Еродий. О! О! Он от сей думы дальше, нежели китайская столица от португальской. Он нам часто-пречасто сию притчу поет:
Он всегда благовестит нам, что мода то же есть, что мир, мир же есть море потопляющихся, страна моровою язвою прокаженных, ограда лютых львов, острог плененных, торщиже блудников, удка сластолюбная, печь, распаляющая похоти, пир беснующихся, лик и хоровод пьяно-сумасбродных. И не отрезвятся, пока не устанут, кратко сказать, слепцы за слепцом в бездну грядущие. Блажен муж, который не идет на путь его. Вначале ведь ворота его красны и путь пространный, конец же его – непроходимая пропасть, неторенная дебря, бездна глубокая. Ах, каковых он приемлет к себе? Каковыми же опять отпускает от себя юношей? Если бы ваше, дети мои, око прозирало так, как мое, показались бы и в ваших очах слезы. Но око ваше есть слепо, и злодей ваш хитер, сие источает мне слезы. О юноши! Когда помышлял о вас, в мир устремляющихся, нельзя, чтоб не пала мне в ум притча о волке, который, сожрав мать незлобных ягнят и надев кожу ее на себя, приблизился к стаду. Сын же, увидев мнимую мать свою, со всех сил устремился к ней, а за ним бесчисленные. Также-де мне приходят на память наши братья – птицы тетеревы, гоняющиеся за изобилием пищи и уловляемые. Но чайки, соседки, и дятлы бережливее их настолько, насколько олени и сайгаки – овец и волов. Послушайте, дети, отца вашего песенку сию:
Не правду ли я сказал, госпожа моя, что отец наш нравоучение всегда печатлеет благодарностью? В благодарности, говорит, так скрылось всякое благо, как огонь и свет утаился в кремешке. Верую и исповедую. Кто бо может возложить руки на чужое, если не прежде погубит благодарность, довольствующуюся собственным своим, посылаемым ей от Бога? Из неблагодарности – уныние, тоска и жажда, из жажды – зависть, из зависти – лесть, хищение, татьба, кровопролитие и вся беззаконий бездна. В бездне же сей царствует вечная печаль, смущение, отчаяние и с неусыпным червием удка, увязшая в сердце. Сим образом живет весь мир.

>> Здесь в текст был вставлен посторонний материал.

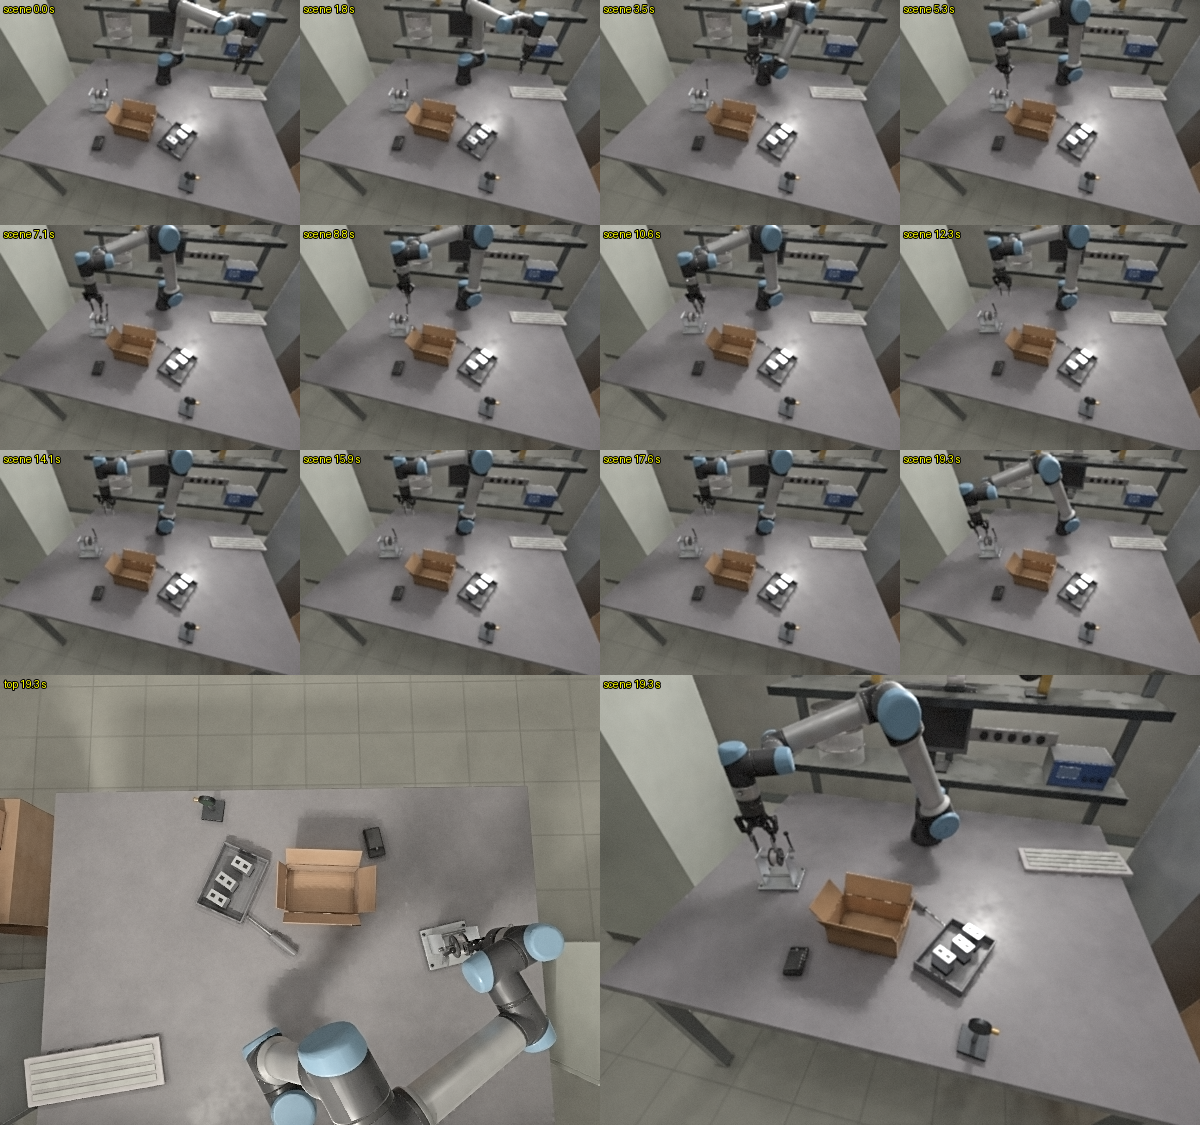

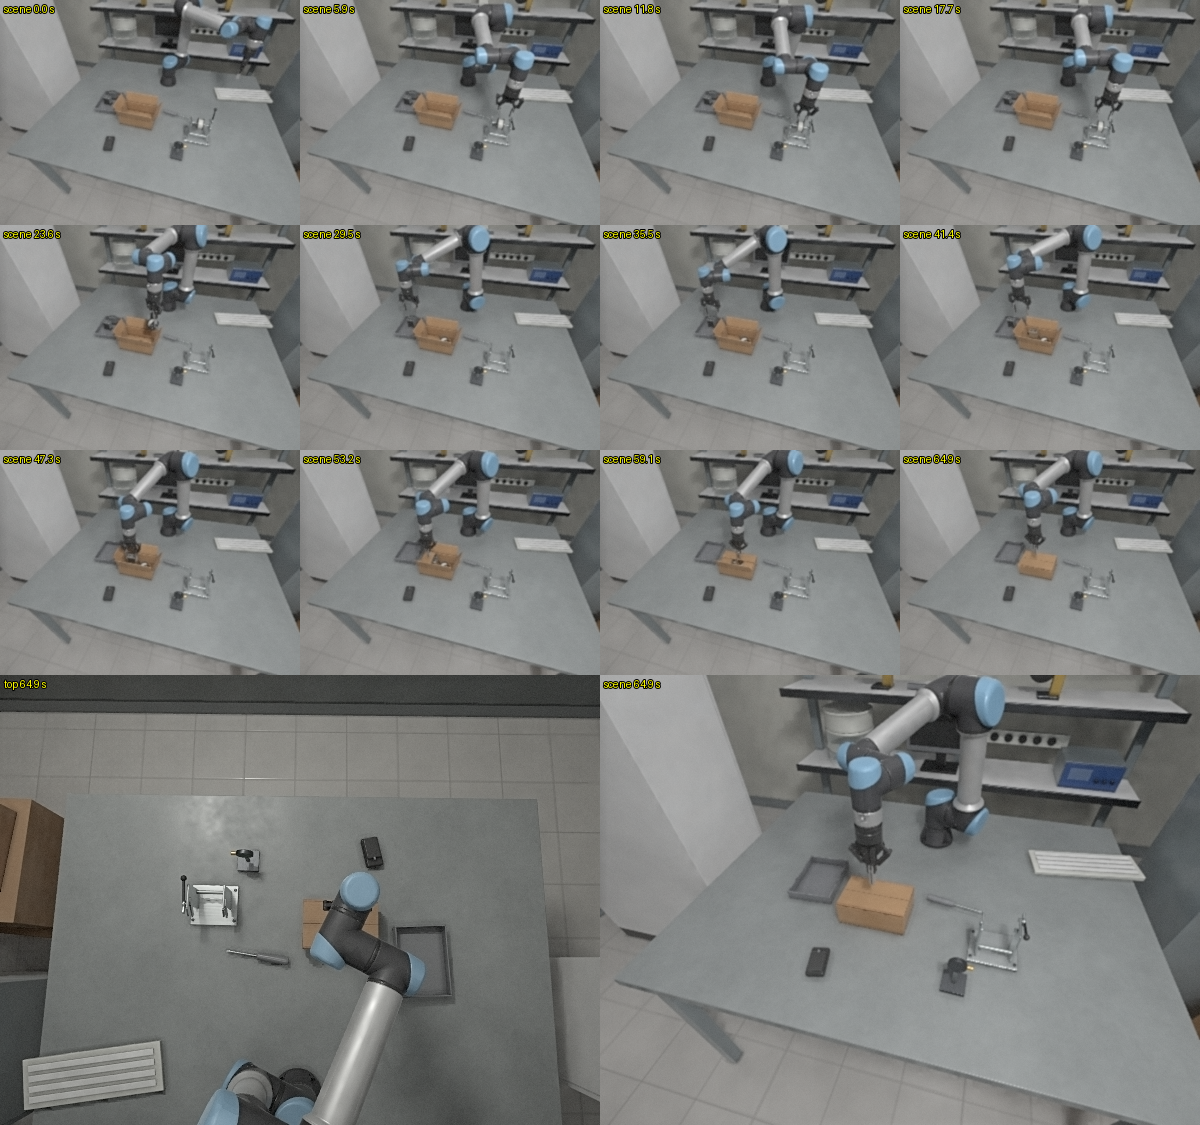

Пишек. Но, друг мой, поколь мир впадет в ров отчаяния, вы с вашею богинею, благодарностью, прежде погибнете от голода, не научившись сыскать место для пропитания.
Еродий. Так ли? В сем-то ли блаженство живет? Иметь пропитание? Вижу же ныне, что по вашей желудковой и череватой философии блаженнейшая есть засаженная в тюрьму, нежели вольная свинья.
Пишек. Вот он! Черт знает что поет! Разве же голод то не мýка?
Еродий. Сию мýку исцелит мукá.
Пишек. Да где же ее взять?
Еродий. Когда свинья имеет, как нам не достать пищи? Да и где вы видите, что свинья или наш брат, тетерев, от голода умирает? Но от прожорства или умирает, или страдает. Может ли быть безумие безумнейшее и мерзостнейшая неблагодарность Богу, помышляющему о нас, как бояться голода? Нужного ведь никто не лишается. Зачем клевещете на владыку Вселенной, как бы он голодом погублял своих домочадцев? Пища насущная от небесного отца всем подается тварям. Будь только малым доволен. Не жажди ненужного и лишнего. Не за нужным, но за лишним за море плывут. От ненужного и лишнего – всякая трудность, всякая погибель. Всякая нужность ведь есть дешева и всякая лишность есть дорога. Для чего дорога и трудна? Для того, что не нужна, и напротив того. Мы аисты. Едим зелье, вкушаем зерно, поедаем змий, редко съедаем буфонов и пищи никогда не лишаемся; только боимся прожорливости. О Боже! Какая чародейка ослепила очи наши не видеть, что природная нужда малою малостью и мальским малым удовлетворяется и что необузданная похоть есть то же, что пытливая пиявица, рождающая в единый день тысячу дочерей, никогда не сказавших: «Довлеет!»